Evidently, when it comes to meat, the carnivore king has had a change of heart.
“The planet is very unhealthy because of what we’ve been doing with animals. We’ve destroyed the oceans, we have chicken eating horrible things like antibiotics, and look at the farming of salmon – it’s destroyed the seas in South America,” said Mallmann, looking incredibly cool in his signature pink gaucho beret despite the merciless humidity of the day. “So there is no way out. We need to change and look at alternatives.”
One of which is cultivated meat. Rather than meat alternatives made from plant-based ingredients, cultivated or cultured meat is produced by cultivating animal cells.
To describe the process in an unscientifically phrased nutshell: Animal stem cells are extracted and banked, then grown in bioreactors or cultivators. The cells are fed the basic nutrients and supplements that a live animal needs to grow, such as amino acids, glucose and vitamins. After they divide and grow, the cells are harvested and packaged into final products. No animals are slaughtered and there are no animal by-products to waste.
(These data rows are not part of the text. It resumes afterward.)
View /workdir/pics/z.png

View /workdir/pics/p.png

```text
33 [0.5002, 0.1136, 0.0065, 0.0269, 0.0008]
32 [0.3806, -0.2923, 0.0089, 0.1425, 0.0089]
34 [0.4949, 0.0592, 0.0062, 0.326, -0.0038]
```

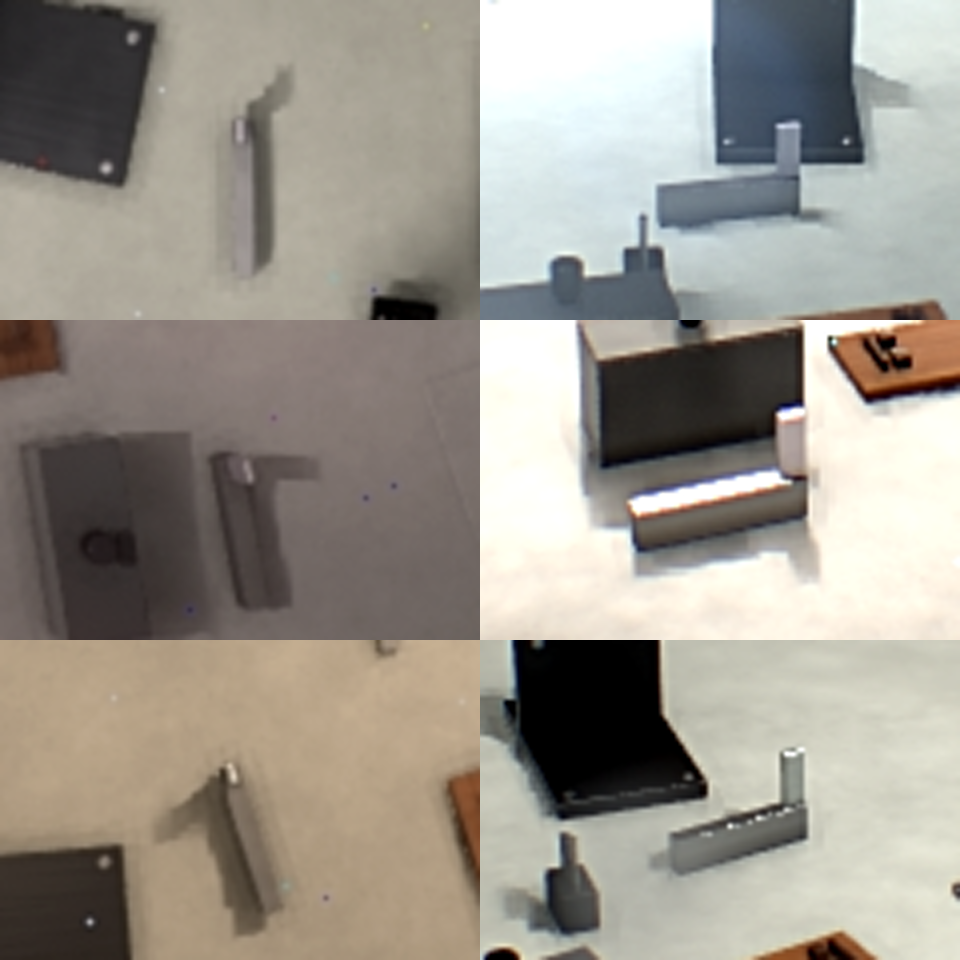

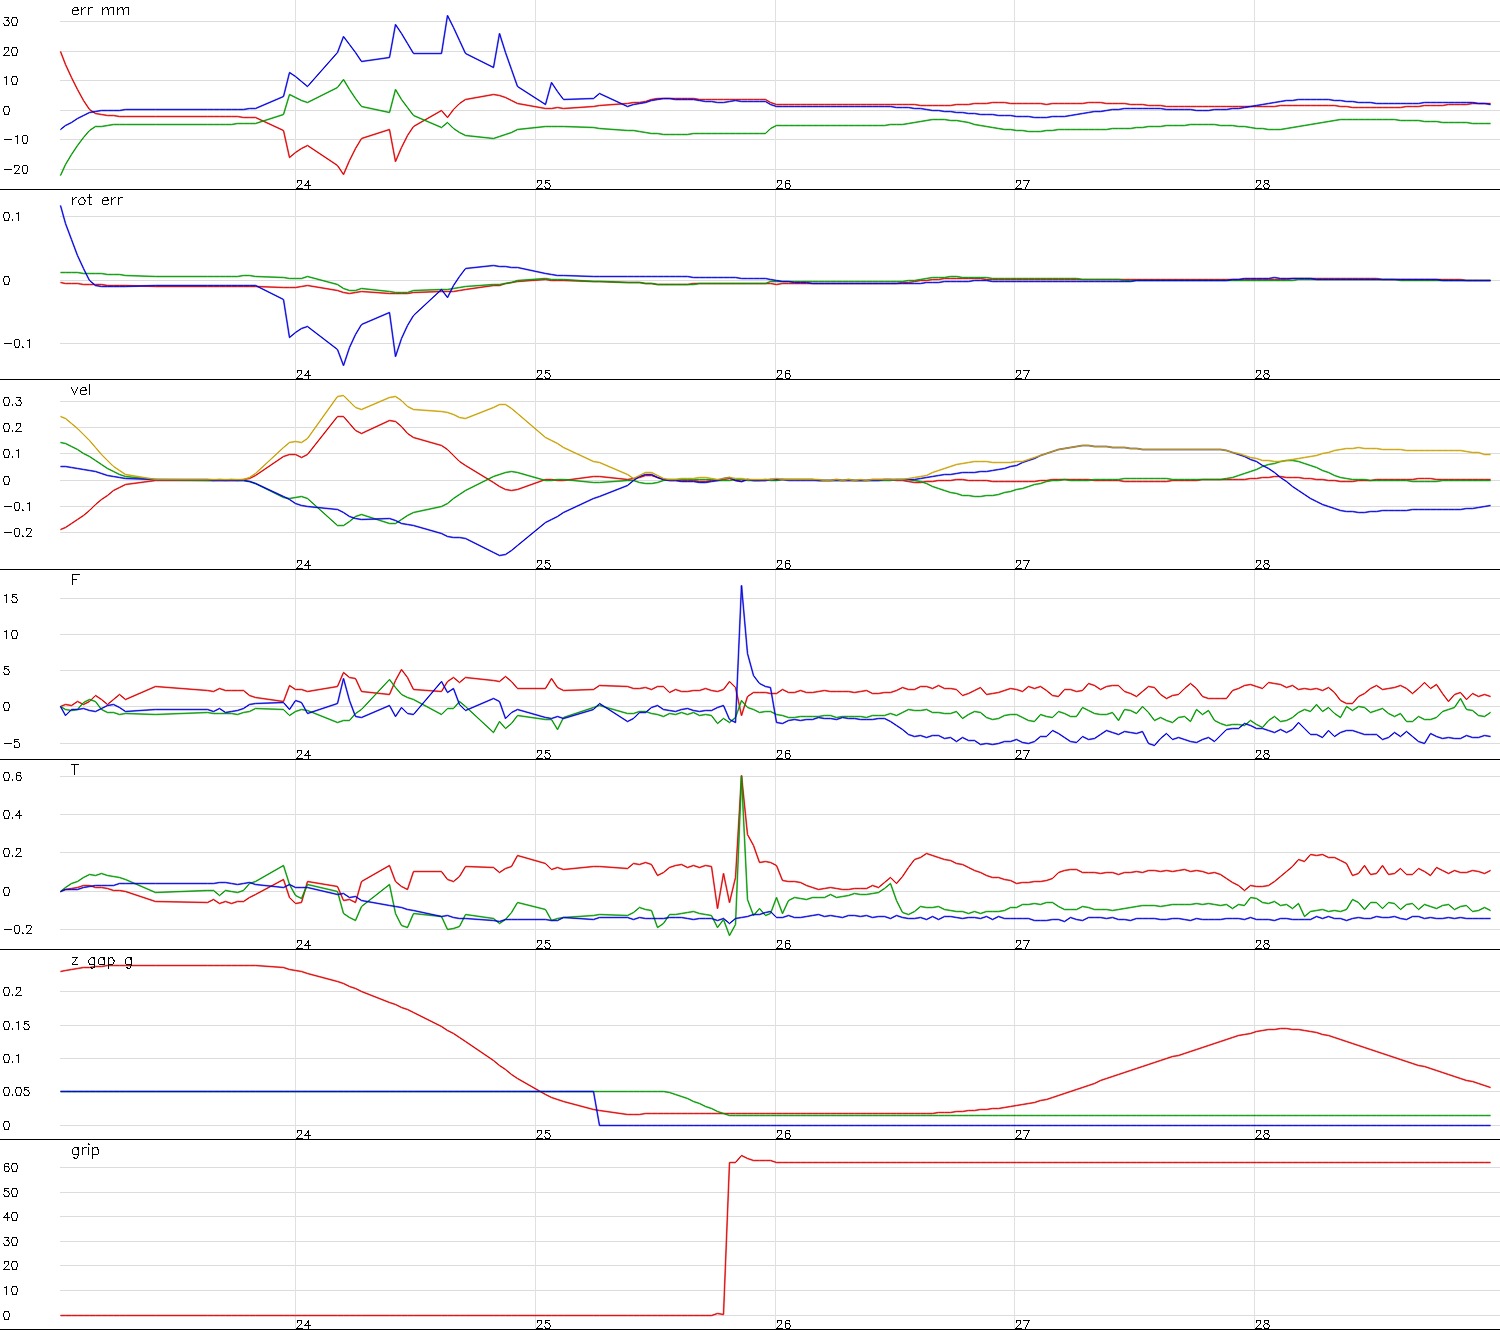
Mallmann experienced his first taste of GOOD Meat cultured chicken only a day before we met, and his verdict? “It’s very interesting.”
“I need time to fall in love with it,” was his eloquently oblique answer, falling back on the notions of romance that he often talks about. “Cooking is a matter of romance and of getting to know your ingredients. It’s very new. I liked it, but I have to have an affair with it, to take some time to think how I can cook it, what I can do with it and all that. I have to live with it for a while, you know? I think it will take some time.”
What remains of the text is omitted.